Anteriorly, they have observed two layers: The annular ligament and a newly described Anterior Oblique Band (AOB) compose the superficial layer, and the joint capsule forms the deeper layer. The AOB was observed as a separate structure that runs distal to the anterior portion of the annular ligament and attaches distally on the lateral aspect of the coronoid process distal to annular ligament insertion (Figure 7).


Figure 7: An anterior view of the elbow showing the annular ligament and the Anterior Oblique Band (AOB) inserting at the antero-lateral aspect of the coronoid process of proximal ulna [7].

This was a cadaveric and anatomic study and the authors didn’t analyze the role of the different components of the lateral elbow ligaments in elbow stability.

Hackl et al. [8] studied the functional anatomy of the lateral collateral ligament complex of the elbow.
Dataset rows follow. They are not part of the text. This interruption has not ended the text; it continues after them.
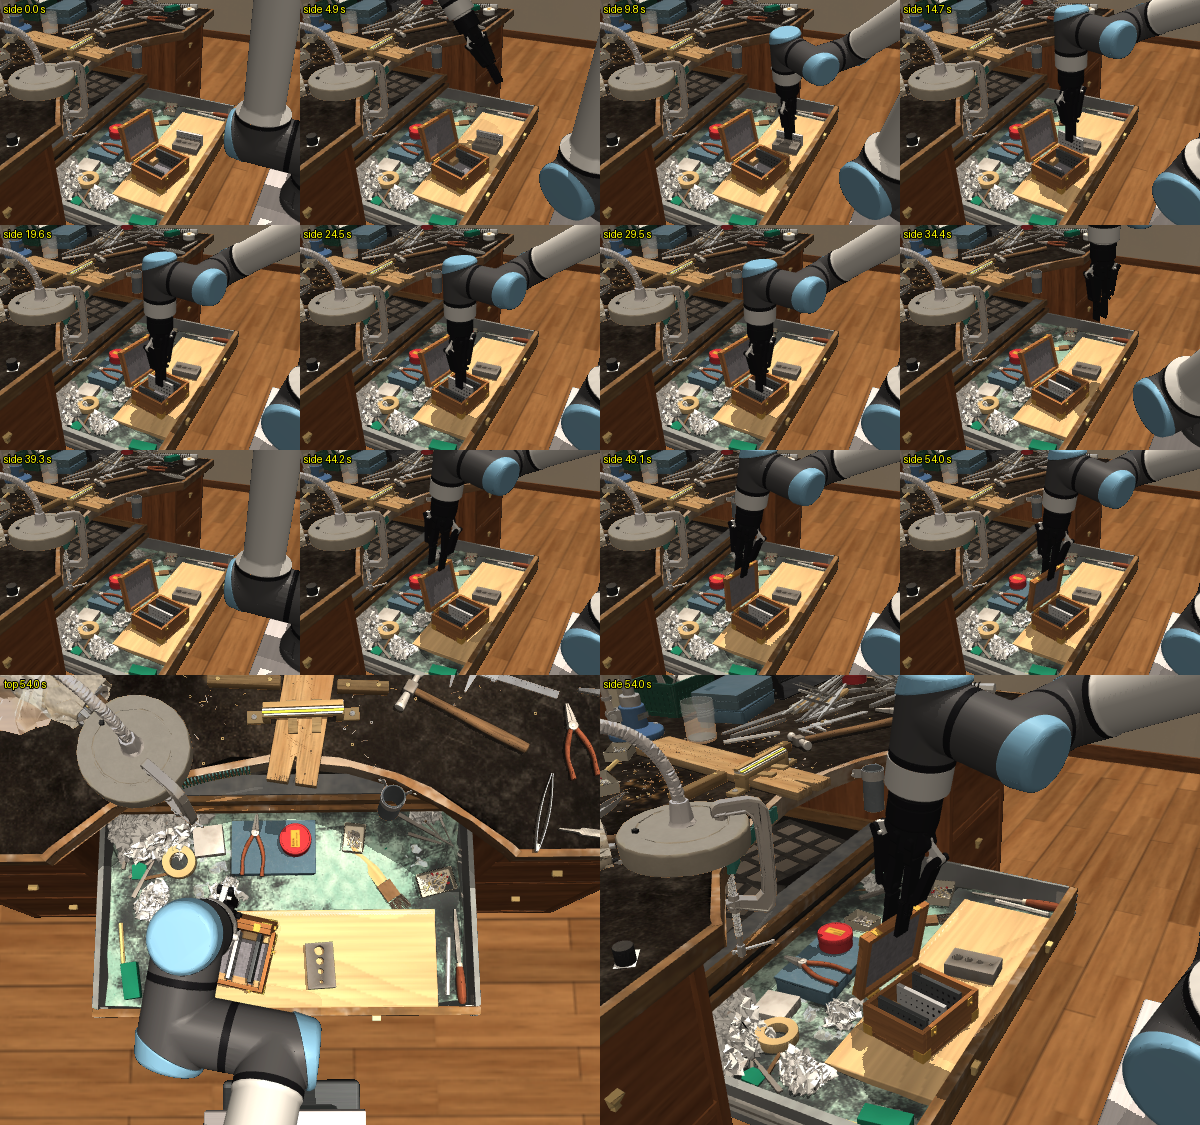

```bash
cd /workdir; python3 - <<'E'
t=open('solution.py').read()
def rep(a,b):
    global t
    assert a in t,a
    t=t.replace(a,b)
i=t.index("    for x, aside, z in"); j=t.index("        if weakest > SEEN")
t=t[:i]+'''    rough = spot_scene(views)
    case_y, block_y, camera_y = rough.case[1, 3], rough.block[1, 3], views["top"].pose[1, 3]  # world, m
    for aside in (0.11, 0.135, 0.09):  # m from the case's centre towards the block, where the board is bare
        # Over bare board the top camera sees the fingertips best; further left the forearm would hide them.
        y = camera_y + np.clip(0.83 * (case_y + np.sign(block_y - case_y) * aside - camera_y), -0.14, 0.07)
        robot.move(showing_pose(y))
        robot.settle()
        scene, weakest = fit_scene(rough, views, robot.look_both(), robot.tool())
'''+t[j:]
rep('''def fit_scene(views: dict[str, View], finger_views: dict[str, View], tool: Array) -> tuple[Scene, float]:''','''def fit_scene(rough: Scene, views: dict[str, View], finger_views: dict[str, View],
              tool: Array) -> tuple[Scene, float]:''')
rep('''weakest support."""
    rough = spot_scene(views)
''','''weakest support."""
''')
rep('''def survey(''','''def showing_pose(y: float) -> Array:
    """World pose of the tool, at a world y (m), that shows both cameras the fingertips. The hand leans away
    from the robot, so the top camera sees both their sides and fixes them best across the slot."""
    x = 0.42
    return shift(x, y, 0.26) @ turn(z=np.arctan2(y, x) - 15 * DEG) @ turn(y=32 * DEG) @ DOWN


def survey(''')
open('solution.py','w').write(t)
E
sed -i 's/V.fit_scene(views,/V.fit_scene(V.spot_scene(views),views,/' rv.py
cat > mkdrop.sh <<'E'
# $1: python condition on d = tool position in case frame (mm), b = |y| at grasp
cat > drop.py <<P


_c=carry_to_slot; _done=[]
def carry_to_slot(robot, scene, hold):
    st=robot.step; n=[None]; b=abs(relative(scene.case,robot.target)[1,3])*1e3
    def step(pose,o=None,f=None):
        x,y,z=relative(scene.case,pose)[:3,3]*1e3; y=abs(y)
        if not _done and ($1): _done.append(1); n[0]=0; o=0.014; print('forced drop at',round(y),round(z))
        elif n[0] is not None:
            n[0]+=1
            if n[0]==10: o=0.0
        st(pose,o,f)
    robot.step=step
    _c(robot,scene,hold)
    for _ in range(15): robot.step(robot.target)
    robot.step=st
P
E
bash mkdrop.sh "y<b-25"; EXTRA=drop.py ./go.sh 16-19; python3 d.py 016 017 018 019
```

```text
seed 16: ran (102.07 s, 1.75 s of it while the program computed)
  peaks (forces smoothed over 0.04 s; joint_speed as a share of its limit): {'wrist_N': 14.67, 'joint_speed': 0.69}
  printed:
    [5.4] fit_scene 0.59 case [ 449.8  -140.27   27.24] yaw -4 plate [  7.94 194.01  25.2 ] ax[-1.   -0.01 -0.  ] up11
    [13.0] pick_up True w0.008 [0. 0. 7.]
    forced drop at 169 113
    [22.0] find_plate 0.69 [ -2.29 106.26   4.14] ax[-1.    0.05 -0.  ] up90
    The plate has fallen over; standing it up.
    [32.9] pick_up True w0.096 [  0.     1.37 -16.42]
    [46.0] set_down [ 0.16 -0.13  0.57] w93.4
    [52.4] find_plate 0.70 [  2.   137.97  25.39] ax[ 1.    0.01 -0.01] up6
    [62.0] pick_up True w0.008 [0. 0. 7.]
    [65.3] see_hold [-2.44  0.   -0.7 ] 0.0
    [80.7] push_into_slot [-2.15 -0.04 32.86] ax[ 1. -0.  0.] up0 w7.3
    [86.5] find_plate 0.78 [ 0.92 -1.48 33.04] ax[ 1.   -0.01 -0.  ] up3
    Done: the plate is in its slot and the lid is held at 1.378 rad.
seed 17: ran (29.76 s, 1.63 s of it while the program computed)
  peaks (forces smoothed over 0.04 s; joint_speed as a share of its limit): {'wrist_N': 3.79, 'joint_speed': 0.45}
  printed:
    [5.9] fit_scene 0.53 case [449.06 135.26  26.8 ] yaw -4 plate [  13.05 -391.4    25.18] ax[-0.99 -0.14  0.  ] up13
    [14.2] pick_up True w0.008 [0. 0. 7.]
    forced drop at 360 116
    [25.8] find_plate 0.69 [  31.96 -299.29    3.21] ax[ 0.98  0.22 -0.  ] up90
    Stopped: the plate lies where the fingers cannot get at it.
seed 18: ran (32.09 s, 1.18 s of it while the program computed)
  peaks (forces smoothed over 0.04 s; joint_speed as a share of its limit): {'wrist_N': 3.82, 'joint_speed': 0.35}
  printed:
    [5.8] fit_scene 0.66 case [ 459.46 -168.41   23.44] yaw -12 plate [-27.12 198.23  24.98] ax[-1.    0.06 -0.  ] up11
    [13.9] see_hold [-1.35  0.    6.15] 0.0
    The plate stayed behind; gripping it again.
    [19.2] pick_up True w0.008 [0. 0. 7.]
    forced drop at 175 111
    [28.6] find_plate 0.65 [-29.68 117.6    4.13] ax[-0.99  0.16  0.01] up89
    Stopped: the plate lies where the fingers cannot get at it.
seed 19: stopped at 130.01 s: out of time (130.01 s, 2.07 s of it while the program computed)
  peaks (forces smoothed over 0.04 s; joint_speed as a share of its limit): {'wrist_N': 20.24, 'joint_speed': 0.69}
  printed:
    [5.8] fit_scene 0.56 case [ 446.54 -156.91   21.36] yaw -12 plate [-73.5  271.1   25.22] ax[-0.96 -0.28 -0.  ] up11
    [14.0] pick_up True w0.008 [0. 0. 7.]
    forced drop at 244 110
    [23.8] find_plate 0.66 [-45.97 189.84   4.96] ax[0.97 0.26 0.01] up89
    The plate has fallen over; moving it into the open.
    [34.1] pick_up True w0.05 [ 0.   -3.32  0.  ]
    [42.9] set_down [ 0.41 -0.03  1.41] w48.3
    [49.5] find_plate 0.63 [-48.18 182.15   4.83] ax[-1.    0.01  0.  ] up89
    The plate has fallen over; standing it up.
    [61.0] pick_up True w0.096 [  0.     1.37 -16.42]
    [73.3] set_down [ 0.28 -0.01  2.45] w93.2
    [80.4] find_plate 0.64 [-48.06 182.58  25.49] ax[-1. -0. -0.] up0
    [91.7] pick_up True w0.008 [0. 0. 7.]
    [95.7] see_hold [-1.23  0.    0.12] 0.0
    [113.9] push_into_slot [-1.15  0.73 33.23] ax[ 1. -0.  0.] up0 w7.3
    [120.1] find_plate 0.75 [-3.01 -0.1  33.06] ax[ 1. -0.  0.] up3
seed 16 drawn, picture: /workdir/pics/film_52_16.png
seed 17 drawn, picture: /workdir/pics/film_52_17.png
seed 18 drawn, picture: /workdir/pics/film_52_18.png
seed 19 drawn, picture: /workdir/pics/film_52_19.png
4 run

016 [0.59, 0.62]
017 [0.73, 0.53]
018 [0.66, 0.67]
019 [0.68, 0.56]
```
They demonstrate that the lateral ulnar collateral ligament coalesces with the annular ligament at the supinator crest and that the lateral collateral ligament complex in its entirety rather than solely the lateral ulnar collateral ligament was found to be of importance in preserving elbow stability.

According to the anatomical and functional studies mentioned above, and the type of instability of the elbow encountered in our case, we would like to describe a new and rare injury pattern: It is the fracture of the antero-lateral facet of the coronoid process that involves the radial notch of the proximal ulna.

This isolated injury is equivalent to an avulsion of the anterior insertion of the annular ligament and its Anterior Oblique Band (AOB) and causes postero-medial subluxation. Divergent dislocation of the elbow could be an extreme consequence [9].

The further anatomical and biomechanical study would clarify this concept and estimate the value of adding this injury to O’Driscoll classification.